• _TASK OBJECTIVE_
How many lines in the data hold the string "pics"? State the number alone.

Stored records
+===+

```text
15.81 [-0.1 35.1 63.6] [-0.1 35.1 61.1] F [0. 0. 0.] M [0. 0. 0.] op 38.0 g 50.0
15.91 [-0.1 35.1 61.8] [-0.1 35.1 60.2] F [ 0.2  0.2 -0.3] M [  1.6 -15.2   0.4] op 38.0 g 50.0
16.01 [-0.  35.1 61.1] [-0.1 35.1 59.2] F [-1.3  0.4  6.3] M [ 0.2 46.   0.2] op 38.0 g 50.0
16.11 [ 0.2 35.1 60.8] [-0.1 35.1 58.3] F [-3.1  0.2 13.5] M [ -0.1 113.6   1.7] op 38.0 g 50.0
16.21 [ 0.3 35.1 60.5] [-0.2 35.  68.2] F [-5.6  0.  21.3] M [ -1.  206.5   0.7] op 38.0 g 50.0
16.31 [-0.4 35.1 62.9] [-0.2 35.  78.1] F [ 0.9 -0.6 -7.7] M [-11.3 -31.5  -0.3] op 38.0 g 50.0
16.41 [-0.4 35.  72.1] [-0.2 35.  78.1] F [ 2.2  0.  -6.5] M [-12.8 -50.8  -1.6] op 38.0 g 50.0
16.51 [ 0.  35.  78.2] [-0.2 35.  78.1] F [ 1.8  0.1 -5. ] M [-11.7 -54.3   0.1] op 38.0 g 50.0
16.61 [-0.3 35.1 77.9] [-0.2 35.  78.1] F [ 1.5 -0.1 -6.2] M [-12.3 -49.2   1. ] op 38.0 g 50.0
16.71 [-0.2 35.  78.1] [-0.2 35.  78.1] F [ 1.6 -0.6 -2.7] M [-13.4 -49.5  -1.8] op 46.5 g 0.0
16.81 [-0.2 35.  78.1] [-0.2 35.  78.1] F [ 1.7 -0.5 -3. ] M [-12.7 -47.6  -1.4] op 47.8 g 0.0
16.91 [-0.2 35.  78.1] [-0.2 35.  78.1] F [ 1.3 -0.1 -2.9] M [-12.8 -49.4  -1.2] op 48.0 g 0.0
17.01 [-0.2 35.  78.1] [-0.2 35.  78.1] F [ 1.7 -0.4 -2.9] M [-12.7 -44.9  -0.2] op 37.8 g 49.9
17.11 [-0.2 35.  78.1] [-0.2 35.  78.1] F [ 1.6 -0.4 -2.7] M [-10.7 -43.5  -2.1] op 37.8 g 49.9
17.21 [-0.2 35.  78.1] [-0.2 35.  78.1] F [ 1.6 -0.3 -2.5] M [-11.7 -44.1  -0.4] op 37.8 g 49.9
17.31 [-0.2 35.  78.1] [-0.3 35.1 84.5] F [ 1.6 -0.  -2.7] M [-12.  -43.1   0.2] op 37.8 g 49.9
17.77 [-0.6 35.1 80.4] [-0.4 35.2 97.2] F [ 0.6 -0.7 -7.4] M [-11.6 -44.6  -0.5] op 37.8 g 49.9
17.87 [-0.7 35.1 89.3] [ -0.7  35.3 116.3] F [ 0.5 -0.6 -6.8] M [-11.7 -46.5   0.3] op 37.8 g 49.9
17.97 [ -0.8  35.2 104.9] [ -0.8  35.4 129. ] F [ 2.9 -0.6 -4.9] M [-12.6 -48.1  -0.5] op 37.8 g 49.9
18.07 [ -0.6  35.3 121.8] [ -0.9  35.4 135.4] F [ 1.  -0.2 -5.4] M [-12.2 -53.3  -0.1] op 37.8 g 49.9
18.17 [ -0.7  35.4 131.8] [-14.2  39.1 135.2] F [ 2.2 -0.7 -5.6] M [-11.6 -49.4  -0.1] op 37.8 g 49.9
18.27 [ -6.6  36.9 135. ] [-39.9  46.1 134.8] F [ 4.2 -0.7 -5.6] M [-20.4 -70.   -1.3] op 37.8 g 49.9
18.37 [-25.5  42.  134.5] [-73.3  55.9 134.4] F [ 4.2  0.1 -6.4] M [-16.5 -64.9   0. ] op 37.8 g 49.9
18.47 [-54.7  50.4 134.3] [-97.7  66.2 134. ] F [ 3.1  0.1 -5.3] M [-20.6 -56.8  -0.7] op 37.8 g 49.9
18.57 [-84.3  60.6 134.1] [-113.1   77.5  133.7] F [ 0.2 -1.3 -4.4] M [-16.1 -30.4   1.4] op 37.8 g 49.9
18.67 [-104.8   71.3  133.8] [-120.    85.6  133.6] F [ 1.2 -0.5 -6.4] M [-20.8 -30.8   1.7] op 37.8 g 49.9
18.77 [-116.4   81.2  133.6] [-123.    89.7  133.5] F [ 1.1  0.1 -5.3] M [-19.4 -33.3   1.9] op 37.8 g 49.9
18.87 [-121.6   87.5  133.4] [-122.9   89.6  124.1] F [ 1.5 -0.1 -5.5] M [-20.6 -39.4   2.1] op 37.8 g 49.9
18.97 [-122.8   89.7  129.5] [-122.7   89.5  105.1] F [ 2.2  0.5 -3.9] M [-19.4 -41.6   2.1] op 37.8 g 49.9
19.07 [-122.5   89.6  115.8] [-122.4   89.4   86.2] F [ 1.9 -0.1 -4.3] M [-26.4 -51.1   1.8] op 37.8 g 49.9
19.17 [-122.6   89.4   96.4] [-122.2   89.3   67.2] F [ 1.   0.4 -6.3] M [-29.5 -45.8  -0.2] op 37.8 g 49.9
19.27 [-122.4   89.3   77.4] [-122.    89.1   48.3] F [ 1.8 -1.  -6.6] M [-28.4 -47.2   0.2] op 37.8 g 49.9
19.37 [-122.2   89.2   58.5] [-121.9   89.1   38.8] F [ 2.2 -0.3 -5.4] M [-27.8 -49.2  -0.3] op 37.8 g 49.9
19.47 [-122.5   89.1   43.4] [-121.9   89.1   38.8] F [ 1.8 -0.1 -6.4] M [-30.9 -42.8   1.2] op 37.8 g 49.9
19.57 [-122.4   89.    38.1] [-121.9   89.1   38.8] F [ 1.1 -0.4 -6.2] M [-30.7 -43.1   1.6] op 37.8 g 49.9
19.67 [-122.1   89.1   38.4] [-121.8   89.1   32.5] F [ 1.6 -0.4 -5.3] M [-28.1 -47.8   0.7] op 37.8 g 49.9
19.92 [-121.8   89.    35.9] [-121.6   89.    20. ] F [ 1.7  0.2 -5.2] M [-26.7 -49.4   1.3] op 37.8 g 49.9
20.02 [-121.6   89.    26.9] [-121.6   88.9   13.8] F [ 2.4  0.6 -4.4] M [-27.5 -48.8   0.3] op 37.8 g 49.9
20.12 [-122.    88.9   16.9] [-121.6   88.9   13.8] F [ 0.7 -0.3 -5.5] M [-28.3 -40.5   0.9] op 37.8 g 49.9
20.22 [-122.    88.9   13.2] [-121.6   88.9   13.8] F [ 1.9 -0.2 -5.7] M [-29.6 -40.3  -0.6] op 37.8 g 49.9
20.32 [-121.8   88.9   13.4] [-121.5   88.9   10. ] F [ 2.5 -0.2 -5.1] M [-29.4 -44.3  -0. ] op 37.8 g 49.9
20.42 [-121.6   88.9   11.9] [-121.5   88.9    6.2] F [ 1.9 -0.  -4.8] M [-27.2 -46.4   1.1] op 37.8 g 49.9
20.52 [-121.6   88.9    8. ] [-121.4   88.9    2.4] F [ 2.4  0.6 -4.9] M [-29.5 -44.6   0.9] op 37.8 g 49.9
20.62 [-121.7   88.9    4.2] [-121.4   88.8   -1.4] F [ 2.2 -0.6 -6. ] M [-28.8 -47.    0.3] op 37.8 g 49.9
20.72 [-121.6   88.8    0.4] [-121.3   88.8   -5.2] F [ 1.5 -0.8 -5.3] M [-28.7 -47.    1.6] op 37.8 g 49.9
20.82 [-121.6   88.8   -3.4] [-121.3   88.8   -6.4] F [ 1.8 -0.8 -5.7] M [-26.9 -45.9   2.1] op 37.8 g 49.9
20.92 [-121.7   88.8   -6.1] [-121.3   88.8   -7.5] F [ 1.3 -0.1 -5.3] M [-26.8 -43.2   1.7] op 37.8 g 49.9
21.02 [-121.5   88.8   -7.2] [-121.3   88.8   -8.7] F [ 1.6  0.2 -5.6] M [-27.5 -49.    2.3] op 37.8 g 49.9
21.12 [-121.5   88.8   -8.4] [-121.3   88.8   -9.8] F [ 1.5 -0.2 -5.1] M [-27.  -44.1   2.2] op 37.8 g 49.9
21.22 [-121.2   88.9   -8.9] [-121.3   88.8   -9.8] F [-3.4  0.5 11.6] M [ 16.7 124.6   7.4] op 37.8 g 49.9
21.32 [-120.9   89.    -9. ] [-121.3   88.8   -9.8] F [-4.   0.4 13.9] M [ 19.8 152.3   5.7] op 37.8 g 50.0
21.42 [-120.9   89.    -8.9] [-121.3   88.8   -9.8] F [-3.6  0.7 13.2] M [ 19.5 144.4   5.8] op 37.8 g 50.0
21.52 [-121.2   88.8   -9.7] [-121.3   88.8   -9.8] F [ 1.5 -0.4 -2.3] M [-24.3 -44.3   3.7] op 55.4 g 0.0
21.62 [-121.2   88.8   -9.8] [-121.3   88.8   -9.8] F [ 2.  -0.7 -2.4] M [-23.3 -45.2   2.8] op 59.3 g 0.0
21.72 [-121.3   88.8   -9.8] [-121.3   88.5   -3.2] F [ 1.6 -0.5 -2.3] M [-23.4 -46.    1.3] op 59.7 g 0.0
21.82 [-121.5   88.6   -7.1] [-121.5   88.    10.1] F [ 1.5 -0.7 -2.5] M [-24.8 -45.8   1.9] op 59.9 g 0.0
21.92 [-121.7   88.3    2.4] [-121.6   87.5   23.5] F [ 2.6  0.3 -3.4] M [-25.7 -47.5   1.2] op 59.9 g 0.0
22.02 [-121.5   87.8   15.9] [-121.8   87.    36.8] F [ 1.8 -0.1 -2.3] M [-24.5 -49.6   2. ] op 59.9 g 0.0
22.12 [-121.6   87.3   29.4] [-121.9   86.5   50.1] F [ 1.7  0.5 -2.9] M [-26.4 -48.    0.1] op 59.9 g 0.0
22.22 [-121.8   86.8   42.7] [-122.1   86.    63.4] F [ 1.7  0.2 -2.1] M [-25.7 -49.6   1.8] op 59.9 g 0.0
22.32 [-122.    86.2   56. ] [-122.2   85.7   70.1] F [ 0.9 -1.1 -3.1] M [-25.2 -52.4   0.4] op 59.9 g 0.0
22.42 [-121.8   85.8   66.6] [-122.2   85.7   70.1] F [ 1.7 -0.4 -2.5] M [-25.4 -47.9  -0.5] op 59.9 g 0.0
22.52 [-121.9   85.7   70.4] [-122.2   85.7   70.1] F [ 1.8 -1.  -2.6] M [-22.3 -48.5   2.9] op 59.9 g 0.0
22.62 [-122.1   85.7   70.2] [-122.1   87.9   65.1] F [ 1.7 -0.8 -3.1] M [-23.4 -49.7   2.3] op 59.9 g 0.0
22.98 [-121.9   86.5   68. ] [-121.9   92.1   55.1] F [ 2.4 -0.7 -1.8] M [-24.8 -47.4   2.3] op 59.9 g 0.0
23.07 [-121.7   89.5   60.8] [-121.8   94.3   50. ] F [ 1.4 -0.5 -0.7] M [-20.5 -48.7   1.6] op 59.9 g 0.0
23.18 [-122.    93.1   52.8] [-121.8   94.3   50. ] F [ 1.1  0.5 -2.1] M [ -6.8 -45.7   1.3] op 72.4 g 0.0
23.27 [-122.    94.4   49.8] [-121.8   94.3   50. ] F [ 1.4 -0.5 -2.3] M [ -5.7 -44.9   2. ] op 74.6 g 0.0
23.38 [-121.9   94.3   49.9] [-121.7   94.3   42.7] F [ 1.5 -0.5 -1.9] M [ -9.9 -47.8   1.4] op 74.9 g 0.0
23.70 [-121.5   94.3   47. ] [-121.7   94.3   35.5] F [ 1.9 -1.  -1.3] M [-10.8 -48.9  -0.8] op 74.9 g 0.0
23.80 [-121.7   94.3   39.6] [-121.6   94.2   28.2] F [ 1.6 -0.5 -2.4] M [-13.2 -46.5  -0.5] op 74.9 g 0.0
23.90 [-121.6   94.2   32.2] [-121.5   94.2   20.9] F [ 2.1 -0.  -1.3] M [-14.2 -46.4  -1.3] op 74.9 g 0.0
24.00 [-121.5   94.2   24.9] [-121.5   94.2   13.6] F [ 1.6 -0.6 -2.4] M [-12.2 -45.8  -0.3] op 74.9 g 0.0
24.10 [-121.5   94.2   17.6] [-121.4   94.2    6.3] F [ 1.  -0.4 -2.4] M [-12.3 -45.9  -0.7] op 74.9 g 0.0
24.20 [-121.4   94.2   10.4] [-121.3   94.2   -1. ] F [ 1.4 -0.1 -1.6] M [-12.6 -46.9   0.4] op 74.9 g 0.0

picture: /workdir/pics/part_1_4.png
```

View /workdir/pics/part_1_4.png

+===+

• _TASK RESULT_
2